Last updated on June 3, 2026

The rise in autism diagnosis rates is primarily explained by changes in diagnostic criteria, increased awareness, broader screening, and diagnostic substitution — not a true epidemic of new cases. The CDC now reports 1 in 31 children with autism (up from 1 in 150 in 2000), but most researchers attribute this largely to who gets counted, not a biological increase in prevalence. Vaccines have been extensively studied and are not a cause.

Evidence Summary

  • Data source: CDC ADDM surveillance data; large epidemiological studies; DSM diagnostic criteria evolution; population studies in Denmark, Sweden, and the U.S.

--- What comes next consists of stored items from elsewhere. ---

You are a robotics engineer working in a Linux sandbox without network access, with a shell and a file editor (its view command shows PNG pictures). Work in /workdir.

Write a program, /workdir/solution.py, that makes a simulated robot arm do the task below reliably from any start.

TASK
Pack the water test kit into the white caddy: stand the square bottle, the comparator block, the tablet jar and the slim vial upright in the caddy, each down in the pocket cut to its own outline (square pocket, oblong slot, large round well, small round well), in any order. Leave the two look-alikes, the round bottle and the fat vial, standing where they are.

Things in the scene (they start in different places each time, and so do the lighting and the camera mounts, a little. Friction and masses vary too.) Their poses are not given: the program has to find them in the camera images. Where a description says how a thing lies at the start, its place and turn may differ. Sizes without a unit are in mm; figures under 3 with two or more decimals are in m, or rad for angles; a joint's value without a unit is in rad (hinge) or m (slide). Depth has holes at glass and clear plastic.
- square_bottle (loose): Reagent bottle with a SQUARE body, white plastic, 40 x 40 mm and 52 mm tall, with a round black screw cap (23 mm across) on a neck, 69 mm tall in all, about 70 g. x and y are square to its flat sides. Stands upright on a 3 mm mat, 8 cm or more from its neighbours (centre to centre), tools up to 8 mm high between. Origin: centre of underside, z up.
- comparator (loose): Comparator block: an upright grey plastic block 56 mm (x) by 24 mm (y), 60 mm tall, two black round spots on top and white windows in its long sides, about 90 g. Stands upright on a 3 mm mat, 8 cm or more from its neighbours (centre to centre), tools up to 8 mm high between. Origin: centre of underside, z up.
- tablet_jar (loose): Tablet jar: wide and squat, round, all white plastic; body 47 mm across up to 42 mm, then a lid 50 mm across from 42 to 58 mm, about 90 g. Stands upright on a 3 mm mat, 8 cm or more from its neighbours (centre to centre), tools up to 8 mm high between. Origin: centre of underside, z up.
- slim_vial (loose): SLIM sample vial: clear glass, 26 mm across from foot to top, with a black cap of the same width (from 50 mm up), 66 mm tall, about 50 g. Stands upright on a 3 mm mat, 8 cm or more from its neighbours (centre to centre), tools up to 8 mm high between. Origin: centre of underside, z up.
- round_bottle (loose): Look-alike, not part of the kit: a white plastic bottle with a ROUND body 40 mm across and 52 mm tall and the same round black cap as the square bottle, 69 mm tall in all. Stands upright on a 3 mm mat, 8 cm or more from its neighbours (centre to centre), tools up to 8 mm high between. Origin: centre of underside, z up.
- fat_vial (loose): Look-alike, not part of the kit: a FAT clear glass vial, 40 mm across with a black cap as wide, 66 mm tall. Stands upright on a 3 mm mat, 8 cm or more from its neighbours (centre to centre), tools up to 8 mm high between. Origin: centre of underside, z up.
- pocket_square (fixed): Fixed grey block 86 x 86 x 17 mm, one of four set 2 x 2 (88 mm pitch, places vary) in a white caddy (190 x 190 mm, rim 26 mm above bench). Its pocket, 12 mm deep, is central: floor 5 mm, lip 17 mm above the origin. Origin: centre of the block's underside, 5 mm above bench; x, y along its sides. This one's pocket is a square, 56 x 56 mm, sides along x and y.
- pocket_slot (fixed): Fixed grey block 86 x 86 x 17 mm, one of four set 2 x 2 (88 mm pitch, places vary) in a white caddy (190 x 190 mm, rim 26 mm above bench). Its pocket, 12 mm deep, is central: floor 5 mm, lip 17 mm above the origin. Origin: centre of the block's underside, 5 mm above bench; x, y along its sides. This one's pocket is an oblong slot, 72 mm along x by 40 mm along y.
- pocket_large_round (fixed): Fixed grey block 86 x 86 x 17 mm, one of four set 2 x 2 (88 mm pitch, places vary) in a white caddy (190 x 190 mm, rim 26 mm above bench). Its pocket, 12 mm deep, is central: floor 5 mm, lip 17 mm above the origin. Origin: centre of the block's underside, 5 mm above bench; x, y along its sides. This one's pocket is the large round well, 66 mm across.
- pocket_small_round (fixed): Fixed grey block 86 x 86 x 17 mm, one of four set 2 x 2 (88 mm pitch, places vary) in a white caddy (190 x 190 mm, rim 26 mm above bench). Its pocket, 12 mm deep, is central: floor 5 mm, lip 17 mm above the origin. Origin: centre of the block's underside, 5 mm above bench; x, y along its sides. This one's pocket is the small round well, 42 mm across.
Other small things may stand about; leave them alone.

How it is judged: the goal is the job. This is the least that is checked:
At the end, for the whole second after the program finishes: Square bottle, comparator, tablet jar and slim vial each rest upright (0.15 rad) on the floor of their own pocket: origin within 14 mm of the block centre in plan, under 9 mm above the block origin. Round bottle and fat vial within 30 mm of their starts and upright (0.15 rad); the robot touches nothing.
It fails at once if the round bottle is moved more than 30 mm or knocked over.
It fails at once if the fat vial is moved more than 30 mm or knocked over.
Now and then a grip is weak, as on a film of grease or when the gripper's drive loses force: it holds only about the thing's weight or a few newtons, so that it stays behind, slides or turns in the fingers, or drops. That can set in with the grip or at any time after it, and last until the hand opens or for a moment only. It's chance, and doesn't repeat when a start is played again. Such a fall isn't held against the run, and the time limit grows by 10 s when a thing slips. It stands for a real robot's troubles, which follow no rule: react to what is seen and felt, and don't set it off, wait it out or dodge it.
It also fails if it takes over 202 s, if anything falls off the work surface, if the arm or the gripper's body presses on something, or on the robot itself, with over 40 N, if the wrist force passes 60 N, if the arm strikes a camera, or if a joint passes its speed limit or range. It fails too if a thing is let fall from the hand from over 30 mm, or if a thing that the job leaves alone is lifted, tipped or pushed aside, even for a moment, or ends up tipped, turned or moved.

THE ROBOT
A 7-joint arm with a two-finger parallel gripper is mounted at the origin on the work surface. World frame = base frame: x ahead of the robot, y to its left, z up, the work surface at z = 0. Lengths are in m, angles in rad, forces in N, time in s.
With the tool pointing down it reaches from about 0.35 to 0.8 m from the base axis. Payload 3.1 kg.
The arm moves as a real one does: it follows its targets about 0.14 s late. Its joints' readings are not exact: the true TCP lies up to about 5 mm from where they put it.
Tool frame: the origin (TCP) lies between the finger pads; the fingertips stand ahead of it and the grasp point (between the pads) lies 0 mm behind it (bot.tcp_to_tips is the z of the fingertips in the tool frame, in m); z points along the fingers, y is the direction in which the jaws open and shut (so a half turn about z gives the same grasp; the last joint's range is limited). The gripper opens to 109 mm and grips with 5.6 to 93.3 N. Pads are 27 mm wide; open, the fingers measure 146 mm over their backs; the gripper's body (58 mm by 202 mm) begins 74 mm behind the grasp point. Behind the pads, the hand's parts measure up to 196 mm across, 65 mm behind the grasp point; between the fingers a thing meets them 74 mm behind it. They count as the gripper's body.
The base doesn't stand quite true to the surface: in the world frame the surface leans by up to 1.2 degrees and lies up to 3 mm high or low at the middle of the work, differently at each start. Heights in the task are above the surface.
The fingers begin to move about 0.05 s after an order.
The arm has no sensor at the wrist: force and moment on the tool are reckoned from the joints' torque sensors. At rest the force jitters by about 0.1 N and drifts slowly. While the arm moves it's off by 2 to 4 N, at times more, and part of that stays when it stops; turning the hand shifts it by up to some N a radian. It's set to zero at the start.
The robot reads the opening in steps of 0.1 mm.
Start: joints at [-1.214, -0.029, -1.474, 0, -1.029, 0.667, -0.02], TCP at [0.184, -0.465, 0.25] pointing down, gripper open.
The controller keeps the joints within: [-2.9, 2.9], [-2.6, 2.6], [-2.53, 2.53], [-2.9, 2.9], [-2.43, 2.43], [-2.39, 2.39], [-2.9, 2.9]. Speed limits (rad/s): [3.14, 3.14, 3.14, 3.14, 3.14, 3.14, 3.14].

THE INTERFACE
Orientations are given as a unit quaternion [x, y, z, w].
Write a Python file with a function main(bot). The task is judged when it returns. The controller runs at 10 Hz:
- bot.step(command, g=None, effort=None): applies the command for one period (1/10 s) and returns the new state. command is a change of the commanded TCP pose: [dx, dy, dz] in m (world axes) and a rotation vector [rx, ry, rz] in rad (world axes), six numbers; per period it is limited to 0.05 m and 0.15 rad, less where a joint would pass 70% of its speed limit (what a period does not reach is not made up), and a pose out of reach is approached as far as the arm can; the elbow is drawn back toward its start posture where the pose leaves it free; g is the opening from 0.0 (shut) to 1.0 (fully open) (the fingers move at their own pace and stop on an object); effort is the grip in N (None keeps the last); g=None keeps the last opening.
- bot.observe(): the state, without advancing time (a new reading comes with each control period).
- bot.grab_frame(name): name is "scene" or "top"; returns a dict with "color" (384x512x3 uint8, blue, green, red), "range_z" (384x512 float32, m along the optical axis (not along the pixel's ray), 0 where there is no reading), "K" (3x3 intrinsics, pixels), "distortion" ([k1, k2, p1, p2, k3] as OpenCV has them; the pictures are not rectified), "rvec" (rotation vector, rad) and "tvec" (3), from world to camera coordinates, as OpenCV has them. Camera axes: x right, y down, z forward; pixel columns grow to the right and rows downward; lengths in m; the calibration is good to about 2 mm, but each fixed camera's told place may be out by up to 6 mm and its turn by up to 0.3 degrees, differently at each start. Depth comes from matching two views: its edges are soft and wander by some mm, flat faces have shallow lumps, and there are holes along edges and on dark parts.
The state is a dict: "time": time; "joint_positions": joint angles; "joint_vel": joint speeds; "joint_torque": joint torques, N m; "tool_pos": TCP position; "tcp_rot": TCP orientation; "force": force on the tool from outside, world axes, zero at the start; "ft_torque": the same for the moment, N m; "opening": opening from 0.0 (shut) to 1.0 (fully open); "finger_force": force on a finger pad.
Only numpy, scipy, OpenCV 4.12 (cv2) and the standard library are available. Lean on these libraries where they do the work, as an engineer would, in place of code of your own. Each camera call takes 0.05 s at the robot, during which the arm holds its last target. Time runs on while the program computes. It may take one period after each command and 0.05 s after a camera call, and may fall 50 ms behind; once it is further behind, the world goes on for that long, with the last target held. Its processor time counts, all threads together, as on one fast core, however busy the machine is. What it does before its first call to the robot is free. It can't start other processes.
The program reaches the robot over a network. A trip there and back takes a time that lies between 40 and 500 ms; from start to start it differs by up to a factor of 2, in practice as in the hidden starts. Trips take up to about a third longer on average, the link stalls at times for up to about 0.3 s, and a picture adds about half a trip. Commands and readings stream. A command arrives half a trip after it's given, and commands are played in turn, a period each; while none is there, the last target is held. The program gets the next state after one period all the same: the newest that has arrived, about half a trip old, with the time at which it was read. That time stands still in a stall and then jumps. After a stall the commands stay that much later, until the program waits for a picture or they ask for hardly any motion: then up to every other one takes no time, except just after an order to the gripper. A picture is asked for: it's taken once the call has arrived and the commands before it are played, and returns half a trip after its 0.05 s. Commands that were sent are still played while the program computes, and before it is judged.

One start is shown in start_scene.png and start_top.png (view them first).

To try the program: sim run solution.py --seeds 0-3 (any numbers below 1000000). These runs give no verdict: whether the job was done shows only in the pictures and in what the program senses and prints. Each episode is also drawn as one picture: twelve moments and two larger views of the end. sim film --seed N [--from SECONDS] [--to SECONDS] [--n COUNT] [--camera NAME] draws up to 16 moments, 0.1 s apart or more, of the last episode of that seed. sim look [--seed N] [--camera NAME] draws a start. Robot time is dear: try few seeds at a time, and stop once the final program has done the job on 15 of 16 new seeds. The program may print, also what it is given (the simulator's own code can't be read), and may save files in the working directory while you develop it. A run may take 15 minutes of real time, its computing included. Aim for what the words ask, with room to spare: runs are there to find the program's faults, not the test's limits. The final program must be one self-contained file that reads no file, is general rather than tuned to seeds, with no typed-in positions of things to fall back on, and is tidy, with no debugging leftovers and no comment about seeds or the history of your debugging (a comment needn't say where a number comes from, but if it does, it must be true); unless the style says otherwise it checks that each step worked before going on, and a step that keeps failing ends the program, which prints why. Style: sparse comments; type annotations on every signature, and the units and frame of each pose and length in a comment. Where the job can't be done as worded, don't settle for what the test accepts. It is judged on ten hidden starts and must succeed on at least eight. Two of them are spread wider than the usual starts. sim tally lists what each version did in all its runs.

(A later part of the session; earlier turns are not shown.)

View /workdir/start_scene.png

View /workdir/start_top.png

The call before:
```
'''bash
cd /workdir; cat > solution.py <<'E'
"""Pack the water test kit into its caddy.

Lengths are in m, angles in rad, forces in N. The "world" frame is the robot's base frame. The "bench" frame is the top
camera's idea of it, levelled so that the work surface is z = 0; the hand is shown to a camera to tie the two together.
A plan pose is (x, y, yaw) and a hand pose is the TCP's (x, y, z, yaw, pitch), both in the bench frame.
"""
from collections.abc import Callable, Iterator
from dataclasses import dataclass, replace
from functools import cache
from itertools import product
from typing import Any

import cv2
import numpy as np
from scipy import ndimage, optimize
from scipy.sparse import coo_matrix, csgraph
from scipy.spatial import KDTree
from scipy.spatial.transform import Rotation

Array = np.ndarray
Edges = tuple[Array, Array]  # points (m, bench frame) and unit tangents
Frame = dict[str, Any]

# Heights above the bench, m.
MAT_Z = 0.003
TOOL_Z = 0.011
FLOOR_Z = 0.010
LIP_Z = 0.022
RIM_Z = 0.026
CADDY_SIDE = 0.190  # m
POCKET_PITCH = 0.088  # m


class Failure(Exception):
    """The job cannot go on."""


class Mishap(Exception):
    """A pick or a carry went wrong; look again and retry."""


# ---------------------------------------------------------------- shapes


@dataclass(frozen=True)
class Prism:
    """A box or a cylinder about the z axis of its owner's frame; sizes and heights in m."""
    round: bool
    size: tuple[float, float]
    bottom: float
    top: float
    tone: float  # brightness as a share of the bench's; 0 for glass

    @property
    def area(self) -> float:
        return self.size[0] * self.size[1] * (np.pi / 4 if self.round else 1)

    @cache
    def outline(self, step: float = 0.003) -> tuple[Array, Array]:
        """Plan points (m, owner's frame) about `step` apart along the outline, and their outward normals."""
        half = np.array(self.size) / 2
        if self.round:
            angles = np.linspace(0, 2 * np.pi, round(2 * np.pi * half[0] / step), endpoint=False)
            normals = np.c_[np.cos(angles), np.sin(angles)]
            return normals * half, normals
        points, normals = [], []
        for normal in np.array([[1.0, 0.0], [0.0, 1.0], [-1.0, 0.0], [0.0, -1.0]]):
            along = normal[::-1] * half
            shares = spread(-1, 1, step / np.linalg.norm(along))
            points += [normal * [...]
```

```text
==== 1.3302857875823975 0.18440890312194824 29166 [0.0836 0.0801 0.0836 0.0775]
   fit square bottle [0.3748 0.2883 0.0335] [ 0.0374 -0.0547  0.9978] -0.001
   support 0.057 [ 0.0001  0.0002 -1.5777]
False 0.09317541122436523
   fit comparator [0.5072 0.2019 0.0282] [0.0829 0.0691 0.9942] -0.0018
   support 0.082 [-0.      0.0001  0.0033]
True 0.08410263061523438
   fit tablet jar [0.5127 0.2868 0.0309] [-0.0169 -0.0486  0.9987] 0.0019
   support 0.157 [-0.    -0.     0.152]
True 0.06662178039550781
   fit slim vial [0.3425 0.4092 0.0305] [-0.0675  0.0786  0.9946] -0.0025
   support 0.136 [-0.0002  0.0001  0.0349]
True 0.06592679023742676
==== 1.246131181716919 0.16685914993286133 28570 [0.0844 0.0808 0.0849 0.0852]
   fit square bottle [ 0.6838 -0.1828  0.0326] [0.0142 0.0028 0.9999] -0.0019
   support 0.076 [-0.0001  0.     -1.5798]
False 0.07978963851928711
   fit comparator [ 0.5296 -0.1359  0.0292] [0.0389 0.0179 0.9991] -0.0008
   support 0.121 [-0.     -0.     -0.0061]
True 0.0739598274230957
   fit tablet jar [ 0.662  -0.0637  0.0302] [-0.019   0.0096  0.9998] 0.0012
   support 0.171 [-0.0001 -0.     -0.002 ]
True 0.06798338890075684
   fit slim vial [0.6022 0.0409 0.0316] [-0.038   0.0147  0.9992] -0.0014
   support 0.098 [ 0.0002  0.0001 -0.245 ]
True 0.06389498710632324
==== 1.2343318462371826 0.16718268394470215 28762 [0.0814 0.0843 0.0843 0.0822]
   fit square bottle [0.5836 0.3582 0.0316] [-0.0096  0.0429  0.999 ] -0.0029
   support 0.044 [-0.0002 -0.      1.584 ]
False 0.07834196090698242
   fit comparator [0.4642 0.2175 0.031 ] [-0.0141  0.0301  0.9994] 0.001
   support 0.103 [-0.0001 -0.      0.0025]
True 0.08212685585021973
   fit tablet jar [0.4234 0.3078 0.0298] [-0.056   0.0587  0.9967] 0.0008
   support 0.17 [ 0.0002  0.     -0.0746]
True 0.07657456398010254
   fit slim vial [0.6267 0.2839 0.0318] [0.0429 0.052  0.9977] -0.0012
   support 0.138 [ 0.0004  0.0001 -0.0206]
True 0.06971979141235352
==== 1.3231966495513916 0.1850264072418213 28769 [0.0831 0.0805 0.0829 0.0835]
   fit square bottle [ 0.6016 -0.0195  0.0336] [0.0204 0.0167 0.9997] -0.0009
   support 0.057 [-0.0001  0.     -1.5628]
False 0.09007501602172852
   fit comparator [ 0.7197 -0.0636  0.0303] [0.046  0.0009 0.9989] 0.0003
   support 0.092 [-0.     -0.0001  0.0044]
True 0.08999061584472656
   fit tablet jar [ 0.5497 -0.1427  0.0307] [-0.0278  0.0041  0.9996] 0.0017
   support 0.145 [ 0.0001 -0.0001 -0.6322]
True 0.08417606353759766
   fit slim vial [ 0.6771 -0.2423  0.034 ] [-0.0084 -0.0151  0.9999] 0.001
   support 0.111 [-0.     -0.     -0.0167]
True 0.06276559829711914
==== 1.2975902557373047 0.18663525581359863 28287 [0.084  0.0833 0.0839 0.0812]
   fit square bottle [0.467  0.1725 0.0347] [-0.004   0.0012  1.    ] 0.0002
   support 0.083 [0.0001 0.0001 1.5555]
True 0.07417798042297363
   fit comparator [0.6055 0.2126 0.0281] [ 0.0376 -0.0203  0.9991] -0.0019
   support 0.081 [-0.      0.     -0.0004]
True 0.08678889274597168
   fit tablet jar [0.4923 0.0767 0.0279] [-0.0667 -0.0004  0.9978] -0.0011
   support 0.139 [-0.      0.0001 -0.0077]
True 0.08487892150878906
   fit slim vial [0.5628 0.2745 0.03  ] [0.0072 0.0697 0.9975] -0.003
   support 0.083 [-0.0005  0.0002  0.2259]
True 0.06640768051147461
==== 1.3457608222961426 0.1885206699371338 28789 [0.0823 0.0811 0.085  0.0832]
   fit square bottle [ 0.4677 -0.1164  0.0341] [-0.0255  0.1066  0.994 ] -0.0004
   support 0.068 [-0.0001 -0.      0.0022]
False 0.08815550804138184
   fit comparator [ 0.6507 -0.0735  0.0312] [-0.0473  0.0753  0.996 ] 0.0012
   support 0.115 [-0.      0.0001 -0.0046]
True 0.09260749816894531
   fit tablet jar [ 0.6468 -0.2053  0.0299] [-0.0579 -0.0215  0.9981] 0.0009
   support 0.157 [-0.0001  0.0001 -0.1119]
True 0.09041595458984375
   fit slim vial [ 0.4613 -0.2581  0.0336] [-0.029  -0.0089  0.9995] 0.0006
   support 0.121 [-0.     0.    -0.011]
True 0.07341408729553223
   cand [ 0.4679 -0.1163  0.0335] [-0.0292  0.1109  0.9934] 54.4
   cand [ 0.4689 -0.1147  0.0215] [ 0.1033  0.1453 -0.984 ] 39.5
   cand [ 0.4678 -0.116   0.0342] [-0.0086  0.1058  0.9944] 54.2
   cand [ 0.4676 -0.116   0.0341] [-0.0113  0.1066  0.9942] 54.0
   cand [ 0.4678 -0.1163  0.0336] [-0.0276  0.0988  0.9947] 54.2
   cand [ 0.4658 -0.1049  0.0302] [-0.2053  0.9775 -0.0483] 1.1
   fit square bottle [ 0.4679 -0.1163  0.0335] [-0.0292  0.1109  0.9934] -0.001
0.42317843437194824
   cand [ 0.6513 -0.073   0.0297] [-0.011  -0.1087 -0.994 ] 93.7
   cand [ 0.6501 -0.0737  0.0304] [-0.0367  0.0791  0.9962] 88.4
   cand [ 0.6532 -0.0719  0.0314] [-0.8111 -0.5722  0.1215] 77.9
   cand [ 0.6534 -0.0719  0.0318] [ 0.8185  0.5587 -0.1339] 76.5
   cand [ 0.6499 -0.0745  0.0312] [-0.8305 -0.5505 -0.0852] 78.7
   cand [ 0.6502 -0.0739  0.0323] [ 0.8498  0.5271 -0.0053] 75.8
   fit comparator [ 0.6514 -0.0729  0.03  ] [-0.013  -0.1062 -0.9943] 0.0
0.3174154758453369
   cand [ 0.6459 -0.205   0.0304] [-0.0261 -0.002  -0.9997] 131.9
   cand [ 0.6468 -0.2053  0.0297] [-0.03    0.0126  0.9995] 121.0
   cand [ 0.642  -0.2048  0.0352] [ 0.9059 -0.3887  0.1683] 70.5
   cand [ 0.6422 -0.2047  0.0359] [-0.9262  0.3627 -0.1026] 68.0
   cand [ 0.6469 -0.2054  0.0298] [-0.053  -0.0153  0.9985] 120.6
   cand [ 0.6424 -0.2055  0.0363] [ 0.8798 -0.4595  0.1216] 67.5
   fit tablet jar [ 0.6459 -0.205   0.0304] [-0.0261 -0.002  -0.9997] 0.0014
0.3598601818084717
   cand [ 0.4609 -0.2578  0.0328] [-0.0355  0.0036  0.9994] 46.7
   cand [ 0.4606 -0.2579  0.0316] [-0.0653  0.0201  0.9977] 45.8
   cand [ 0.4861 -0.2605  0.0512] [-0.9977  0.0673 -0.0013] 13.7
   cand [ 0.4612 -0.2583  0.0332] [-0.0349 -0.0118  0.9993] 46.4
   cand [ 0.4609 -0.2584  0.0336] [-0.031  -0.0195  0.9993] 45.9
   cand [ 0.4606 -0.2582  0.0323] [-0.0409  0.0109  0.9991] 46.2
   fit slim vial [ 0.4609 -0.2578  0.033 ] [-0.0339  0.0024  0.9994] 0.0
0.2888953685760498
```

  • Key finding: DSM-IV (1994) and DSM-5 (2013) expanded autism criteria significantly — more children qualify for diagnosis under current standards

  • Key finding: Studies using consistent historical criteria find much smaller increases over time than raw statistics suggest

  • Key finding: ‘Diagnostic substitution’ — children previously labeled with intellectual disability or language delay are now diagnosed with autism

  • Caveat: Some researchers believe a portion of the rise may reflect true increases, possibly from environmental or biological factors, but the evidence for this is weak

Confidence: Moderate-to-high confidence — strong evidence for diagnostic and criteria-change explanations; environmental causation remains speculative.